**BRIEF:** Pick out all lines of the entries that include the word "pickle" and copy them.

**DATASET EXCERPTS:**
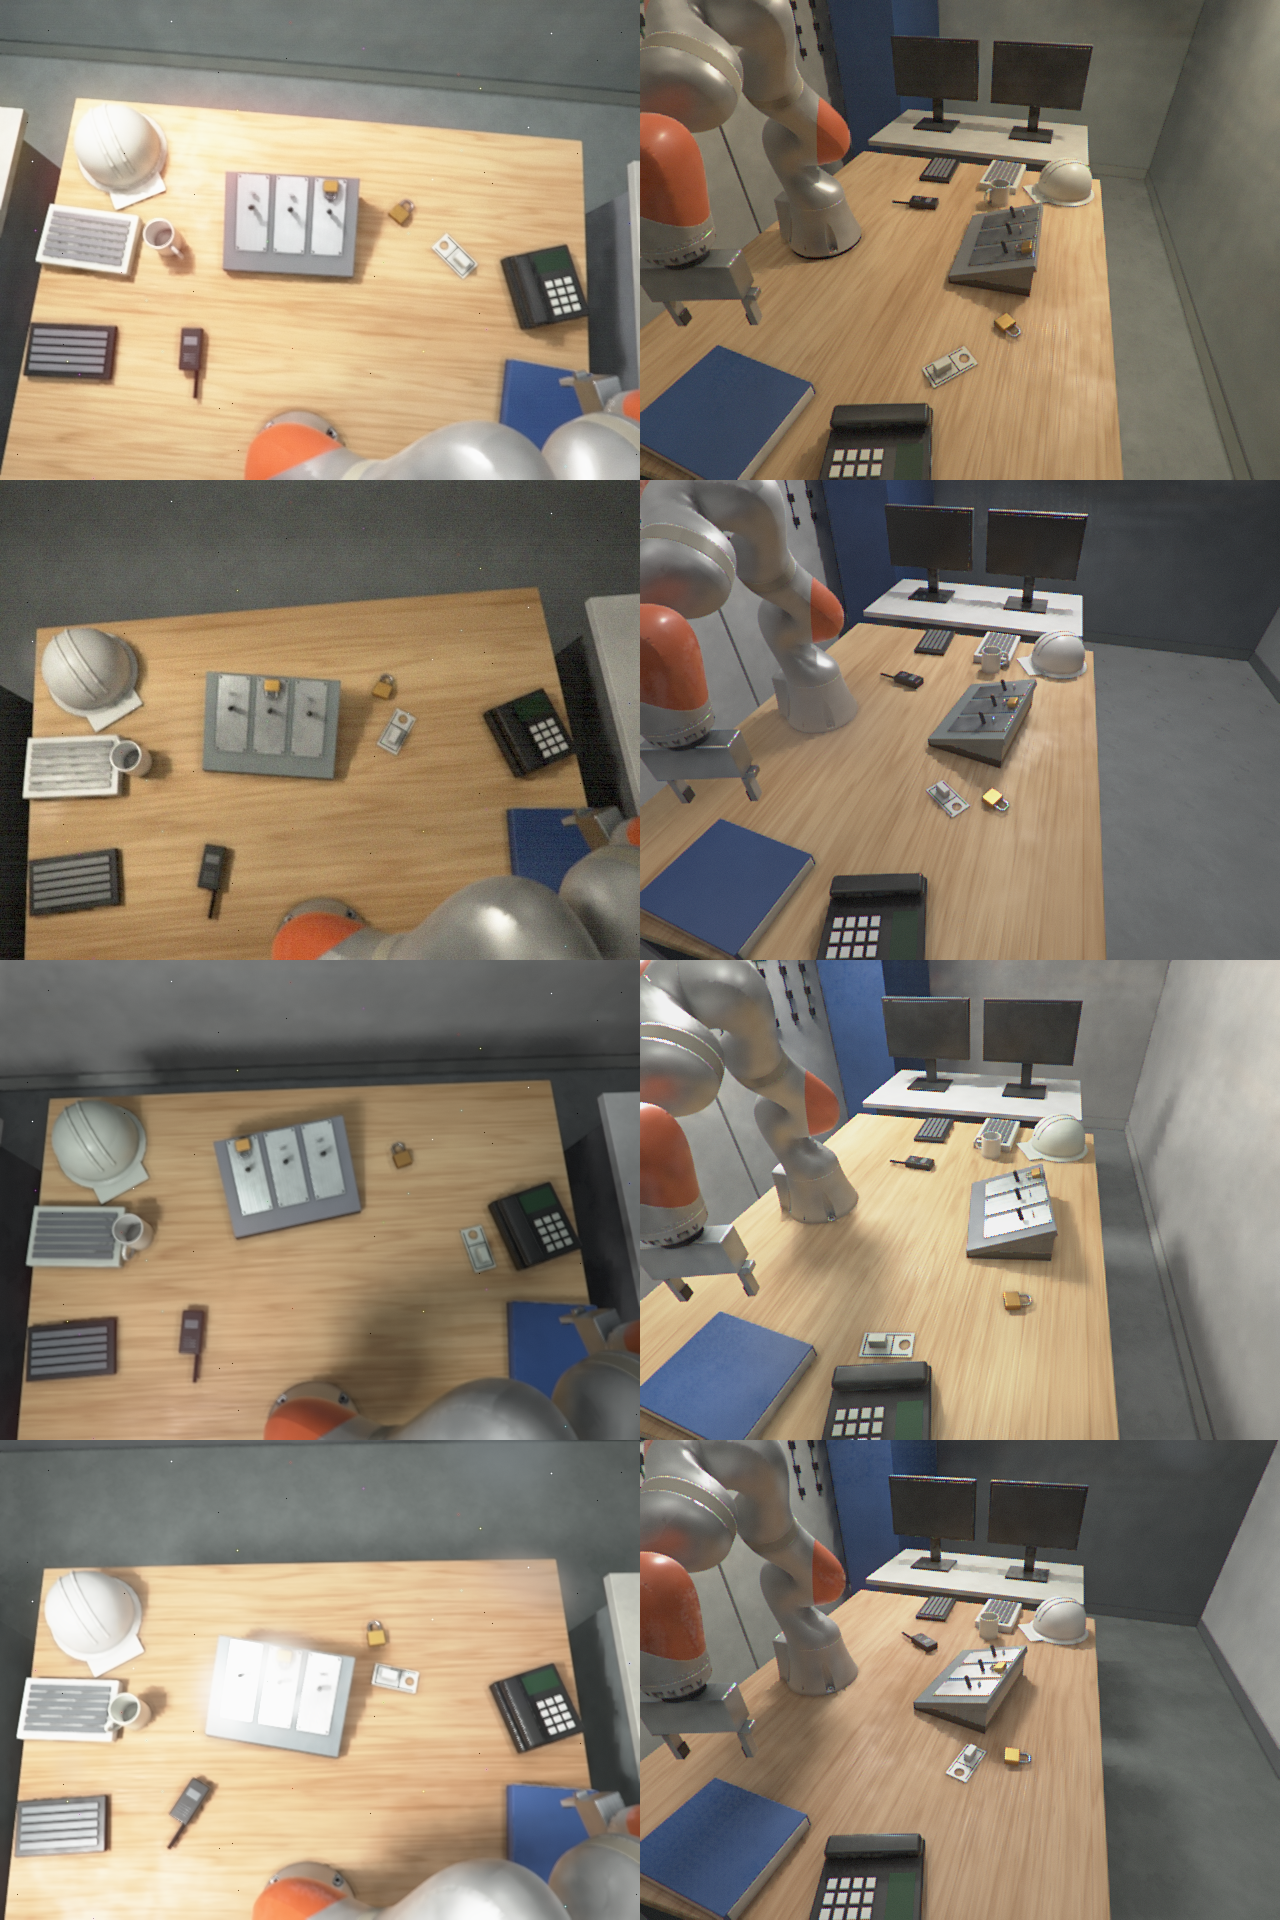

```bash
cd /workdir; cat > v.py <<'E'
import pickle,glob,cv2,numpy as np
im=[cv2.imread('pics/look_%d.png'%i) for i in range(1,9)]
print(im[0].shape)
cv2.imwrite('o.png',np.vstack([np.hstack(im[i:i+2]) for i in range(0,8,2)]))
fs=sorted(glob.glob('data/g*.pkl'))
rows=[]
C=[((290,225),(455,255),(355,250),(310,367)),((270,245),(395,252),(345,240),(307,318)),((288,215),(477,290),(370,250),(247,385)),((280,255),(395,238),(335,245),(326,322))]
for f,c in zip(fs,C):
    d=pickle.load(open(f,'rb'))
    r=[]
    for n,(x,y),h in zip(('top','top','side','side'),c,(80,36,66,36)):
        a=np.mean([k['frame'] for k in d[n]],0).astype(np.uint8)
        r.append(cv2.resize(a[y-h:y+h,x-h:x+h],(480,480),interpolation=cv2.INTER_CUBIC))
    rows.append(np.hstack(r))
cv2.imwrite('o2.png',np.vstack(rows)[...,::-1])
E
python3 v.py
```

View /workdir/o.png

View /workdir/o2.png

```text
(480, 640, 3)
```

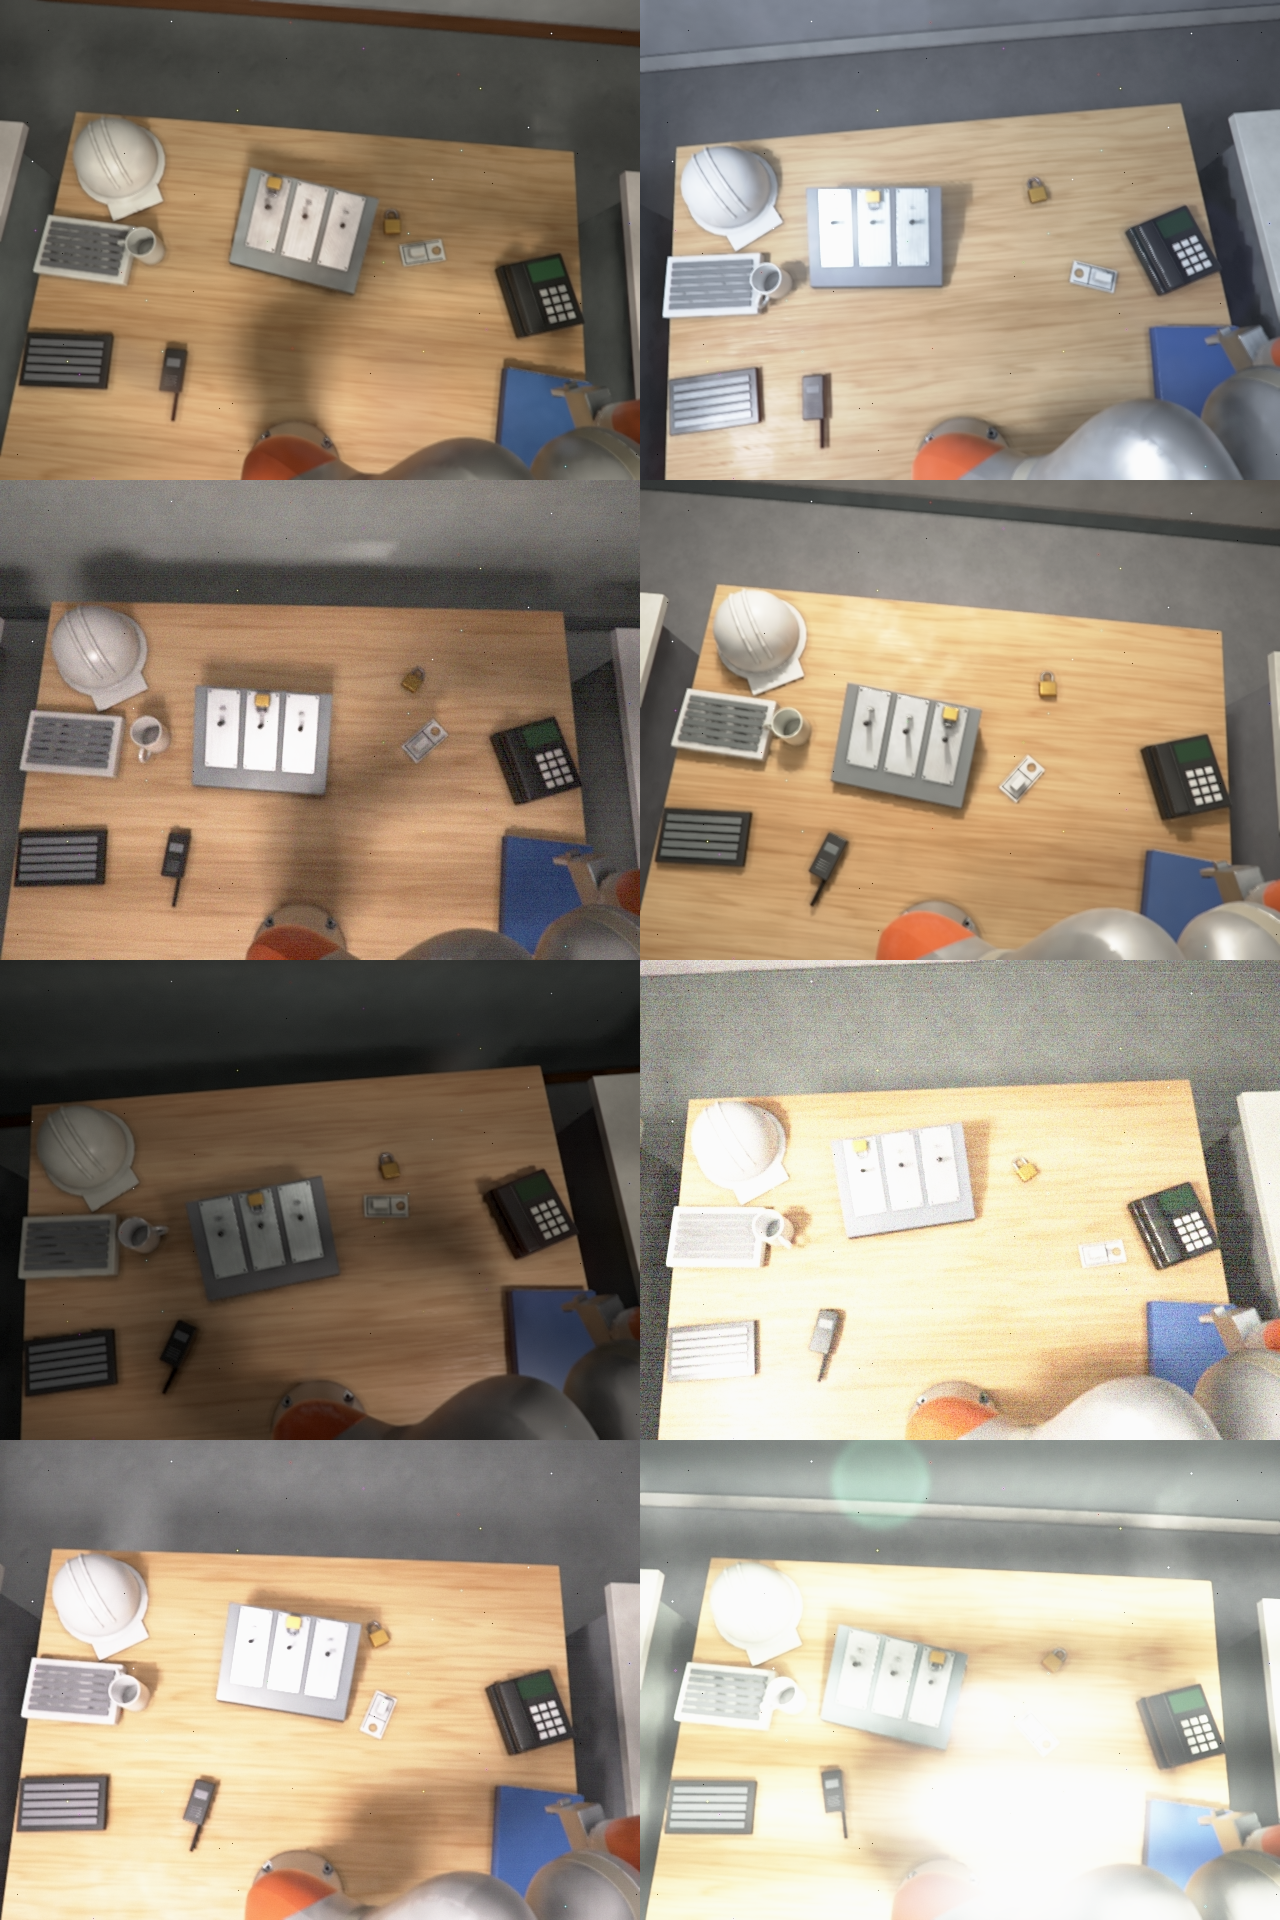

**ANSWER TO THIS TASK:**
import pickle,glob,cv2,numpy as np
    d=pickle.load(open(f,'rb'))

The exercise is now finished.